I realized recently that I have never really explained how Anneke and I entitled this blog. (Do blogs have titles? names?) Anyway, when Anneke was a baby the crib didn't really work out for us, as a 'baby-sleeping device'. Our three cats claimed it at theirs and were quite put out if they ever discovered a baby in their luxury cat bed. Anneke mostly slept in bed with us. Once s/he got a 'big-girl bed' s/he would only fall asleep if I laid down with her in her bed. While at first I found this to be an imposition I soon realized that this was one of the few times Anneke truly let out her feelings and talk about her day.

Until bed time Anneke would act like all other kids. "How was school?" Fine.
"Were your friends nice to you?" Yep.
"Did anything happen today at school?" Nope
"Is everything OK?" Yes, mom...(add some Disney attitude)
It was not until the quiet of the night, and the safe peace of her time with me that s/he would open up and tell me about her day. Most times s/he would just begin to cry. "I don't know why I'm crying" s/he would say. This happened almost three times a week. S/he would confess, that she didn't have any friends and that the kids at school would not play with her; that s/he felt different from the other girls, and didn't like being different.

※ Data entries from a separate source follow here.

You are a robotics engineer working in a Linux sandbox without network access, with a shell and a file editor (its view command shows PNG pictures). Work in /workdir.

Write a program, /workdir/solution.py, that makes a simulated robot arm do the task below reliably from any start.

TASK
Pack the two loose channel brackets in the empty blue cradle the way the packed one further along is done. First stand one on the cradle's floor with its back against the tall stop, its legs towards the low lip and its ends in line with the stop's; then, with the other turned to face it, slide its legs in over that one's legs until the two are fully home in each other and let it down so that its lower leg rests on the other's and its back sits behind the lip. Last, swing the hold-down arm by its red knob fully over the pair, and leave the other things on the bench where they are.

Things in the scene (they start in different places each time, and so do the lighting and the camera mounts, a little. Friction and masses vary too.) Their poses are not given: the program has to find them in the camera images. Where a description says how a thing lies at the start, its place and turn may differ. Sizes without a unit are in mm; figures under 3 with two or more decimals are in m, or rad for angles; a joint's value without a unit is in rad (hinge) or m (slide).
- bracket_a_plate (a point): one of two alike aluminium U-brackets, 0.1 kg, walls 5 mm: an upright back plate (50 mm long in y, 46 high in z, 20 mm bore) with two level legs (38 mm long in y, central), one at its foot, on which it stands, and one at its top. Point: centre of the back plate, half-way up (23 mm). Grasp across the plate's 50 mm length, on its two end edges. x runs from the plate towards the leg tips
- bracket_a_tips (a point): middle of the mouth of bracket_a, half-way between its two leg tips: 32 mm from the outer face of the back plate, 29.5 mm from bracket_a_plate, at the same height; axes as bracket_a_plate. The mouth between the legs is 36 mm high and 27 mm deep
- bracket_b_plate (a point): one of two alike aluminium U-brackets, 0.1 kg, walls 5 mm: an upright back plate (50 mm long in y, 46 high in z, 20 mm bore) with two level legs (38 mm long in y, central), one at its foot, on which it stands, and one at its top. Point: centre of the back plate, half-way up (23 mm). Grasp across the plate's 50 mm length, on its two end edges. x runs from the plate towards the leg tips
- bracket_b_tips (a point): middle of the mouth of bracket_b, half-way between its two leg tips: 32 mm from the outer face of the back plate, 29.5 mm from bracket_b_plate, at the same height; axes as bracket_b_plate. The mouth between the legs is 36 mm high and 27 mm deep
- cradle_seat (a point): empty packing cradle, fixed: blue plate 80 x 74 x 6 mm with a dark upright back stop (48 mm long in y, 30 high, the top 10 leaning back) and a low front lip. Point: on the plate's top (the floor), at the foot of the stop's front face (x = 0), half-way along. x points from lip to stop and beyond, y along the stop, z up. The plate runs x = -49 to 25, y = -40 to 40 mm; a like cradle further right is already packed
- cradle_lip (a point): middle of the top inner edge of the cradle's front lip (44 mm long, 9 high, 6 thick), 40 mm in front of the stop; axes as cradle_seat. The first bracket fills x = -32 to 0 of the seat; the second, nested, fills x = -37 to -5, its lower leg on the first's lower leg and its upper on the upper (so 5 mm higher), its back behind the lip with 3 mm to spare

"You know mom" s/he would often say "it's really hard to be me."
"I know sweetie" I would always say.
In my most desperate moments I would suggest s/he could be like the other girls, grow her hair and buy different clothes. S/he would pause, obviously contemplating this, then always say, "No, that wouldn't be me."
"I know, and I don't want you to change, not even a bit" I would always say, as if coming to my senses.

All of my high-school insecurities seemed to bubble to the surface during these moments. I would remember all the time and effort I would devote to fitting in and being like everyone else. I would always look at this amazing child before me in awe of how courageous s/he was. Able to be herself, despite how hard it felt, and how lonely s/he was. It is that courage, however, that resolve, that tells me everything will be fine. Despite the pressure and isolation Anneke has never waivered in who s/he is and what s/he wears. It has taken me almost 40 years to develop that kind of self confidence.

I know at age 12 we have some difficult years ahead. But I also know I have one of the strongest most amazing kids in the world.


  1. I just stumbled across this blog and was instantly inspired by some of the posts, especially this one. "It's hard to be me" was something I've told myself all my life. Now, having transitioned finally (only two months ago), being married to my wife (I'm MtF), and raising a son and daughter who love their Maddie, it's probably "hard(er) to be me" more than ever. But I am no longer living a lie, and perhaps the strength that I've gained by living authentically allows me to carry the load a little easier than before.

    You rock Hockey Mom!

  2. Yes, Hockey Mom, you rock. And so do Anneke and her sister and your partner. You have a great family.